A day or two later the big boss came out to take a look at the job and he came over to where I was working and looked at a corner in the twelve foot tall foundation wall we were forming. He saw some bracing he thought was inadequate and said, “You know the hydraulic pressure of that much concrete is probably going to blow out that corner the way it’s done there.”

I looked at it and said, “Well, yeah, you’re probably right. I didn’t form this corner, Randy and Monty did.” At this —and I’ll never forget this—he turned and looked me in the eye and said; “A foreman has to take responsibility for everything his crew does.”

I looked at him for a moment and simply replied; “I’ll make sure it gets taken care of.”

That was his way of telling me that I was now the official leadman and I did get an extra dollar an hour on my paycheck. And a couple years later I got promoted to foreman.

We all have those moments when something changes the way you think and set’s you on a better course that leads to favor and blessing—if we’ll humble ourselves and listen.

I remember that day well, standing there in that hole on a hot summer day some 25 years ago, covered in form oil, dust and sweat, and it was a lesson I never forgot. And I still live by that rule to this day, as a Job superintendent and as a leader in the church. With authority comes great responsibility and everything that happens under your watch is your responsibility. And you cannot throw people under the buss to make yourself look faultless.

In the end that only makes you look small, and the people you lead will stop respecting you and the quality of the work will suffer greatly. Carrying the load of others’ mistakes or failures is never easy but that is what those who would lead, whether in business or in the church, are called to do.

It’s not just taking the responsibility, it’s striving to help others avoid those mistakes going forward and to recover and recoup from the mistakes already made.

Heavy is the Head

There’s an old saying that was popularized by William Shakespeare in Henry the IV; “Heavy is the head that wears the crown.”

Everyone wants to be in charge, until they are. True leaders know that they are servants who get others to follow by showing them the way, not just telling—carrying the burdens with them, not just demanding that they be carried. True leaders have been there and done that which they are now expecting of others while knowing that if the job is not done he will likely have to do or fix it himself.
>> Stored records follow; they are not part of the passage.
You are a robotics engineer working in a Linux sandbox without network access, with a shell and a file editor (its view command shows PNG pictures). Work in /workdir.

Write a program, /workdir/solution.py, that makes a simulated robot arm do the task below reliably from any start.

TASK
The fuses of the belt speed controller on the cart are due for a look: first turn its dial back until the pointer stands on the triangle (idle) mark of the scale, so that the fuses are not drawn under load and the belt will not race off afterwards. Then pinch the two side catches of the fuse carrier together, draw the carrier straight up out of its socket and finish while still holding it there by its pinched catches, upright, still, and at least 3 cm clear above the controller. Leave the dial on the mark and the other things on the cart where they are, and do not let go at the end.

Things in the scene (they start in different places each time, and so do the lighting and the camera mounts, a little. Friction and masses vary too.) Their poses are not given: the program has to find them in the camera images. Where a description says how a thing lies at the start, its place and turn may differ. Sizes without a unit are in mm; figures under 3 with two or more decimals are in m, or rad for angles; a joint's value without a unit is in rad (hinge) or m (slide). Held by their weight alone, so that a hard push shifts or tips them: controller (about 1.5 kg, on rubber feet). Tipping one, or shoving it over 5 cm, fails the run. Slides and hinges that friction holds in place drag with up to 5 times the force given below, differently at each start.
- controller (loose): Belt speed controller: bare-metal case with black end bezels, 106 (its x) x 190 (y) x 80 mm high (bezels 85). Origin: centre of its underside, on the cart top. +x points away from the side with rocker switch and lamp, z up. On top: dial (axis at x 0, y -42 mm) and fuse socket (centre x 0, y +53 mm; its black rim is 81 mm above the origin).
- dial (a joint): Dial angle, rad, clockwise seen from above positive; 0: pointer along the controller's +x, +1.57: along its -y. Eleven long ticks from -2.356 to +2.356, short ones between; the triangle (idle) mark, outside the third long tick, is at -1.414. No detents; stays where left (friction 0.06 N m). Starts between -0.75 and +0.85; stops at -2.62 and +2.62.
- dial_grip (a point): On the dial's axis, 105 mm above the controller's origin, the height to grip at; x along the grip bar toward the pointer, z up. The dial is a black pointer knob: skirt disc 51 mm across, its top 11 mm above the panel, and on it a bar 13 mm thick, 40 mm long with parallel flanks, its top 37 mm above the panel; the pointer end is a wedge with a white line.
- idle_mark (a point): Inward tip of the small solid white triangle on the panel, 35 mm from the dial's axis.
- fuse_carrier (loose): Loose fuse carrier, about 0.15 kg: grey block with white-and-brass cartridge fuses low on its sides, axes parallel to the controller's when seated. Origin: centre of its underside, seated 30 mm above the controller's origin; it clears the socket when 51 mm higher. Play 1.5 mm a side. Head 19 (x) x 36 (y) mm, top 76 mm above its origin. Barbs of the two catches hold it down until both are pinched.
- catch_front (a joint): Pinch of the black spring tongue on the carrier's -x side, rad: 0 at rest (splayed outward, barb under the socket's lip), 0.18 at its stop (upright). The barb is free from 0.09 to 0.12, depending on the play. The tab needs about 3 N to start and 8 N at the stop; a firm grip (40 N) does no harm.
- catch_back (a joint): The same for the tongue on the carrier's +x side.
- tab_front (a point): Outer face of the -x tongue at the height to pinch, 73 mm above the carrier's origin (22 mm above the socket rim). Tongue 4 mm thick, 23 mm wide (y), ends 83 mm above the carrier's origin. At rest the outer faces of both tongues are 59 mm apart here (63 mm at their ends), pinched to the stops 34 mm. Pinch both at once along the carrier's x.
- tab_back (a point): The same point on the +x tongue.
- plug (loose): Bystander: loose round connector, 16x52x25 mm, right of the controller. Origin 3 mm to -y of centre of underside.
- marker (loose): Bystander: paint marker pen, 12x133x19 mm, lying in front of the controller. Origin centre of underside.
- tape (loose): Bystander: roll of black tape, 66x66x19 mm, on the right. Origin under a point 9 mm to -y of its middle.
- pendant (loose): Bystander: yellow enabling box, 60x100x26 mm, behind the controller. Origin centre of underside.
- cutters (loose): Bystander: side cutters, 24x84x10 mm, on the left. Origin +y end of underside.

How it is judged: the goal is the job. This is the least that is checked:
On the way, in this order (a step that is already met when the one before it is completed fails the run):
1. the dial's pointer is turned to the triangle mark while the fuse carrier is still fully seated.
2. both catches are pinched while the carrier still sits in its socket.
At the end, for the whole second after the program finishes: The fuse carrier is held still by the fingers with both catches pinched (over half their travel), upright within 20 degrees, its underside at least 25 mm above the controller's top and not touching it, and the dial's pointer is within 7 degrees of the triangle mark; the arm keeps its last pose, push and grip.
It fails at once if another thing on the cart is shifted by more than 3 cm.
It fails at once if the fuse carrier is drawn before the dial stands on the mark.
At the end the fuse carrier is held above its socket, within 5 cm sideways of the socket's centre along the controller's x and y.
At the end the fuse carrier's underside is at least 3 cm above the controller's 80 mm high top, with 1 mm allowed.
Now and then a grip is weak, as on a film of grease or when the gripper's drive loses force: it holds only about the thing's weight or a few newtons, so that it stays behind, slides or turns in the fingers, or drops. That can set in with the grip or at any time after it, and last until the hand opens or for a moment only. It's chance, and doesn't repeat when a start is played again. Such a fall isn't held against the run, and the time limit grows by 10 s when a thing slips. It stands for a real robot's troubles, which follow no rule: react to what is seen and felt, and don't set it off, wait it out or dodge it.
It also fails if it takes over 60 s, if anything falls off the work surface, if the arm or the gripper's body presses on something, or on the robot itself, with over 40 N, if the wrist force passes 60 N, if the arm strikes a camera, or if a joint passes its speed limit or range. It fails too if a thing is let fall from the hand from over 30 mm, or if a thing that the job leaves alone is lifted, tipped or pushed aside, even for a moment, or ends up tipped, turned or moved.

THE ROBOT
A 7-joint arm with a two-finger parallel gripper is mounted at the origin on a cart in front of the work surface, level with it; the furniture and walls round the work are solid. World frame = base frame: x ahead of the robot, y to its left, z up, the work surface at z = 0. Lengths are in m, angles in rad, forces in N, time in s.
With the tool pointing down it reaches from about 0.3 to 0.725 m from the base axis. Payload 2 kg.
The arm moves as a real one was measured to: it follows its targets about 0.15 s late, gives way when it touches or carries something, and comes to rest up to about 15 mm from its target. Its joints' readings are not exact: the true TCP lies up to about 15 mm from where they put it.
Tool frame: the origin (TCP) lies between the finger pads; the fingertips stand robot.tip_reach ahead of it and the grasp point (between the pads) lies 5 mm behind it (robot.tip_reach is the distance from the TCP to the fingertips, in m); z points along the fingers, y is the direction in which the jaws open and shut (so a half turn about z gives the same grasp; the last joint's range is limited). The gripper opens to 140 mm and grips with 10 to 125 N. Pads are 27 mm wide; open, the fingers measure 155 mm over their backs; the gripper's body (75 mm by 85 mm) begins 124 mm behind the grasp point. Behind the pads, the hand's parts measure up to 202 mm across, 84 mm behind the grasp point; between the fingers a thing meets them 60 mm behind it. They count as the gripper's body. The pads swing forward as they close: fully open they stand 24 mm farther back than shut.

Am I talking about construction or ministry? —both. Heavy is the head that wears the crown whether it’s a white hard hat or the anointing oil of ordination. And the older you get, and the more you understand the significance and the reasons why, the greater the burden becomes and the more valuable your leadership.

If others will listen. It’s the fool who despises the words of their elders.

Which is why we are told to submit.

People who have earned their authority didn’t get there by being lazy or foolish.

It is not for naught that Jesus gives certain persons the gift of leadership and then has them earn their crown—pay their dues so to speak. Those who don’t are more likely to fall, or more likely be knocked off their high horses.

Grace and favor come to the humble.

Our humility today, our humble and faithful service, will gain us the crown of glory. We do not get to lord over anyone today as if we have already been glorified and all must look up to us. We have our greatest example of that, of course in Jesus. Jesus set aside his glory and became a servant, a suffering servant.

Exaltation through Humility. Jesus literally took the blame for everything mankind has ever done, he bore all our sins on that cross, exemplified love, grace and selflessness and is now wearing the crown of the king of glory over all the universe.

Certainly, his was a heavy head as it was crowned with thorns. But he did it because he knew that the end result was worth it, the end result being the redemption of those he loved.

The same thing that should motivate us.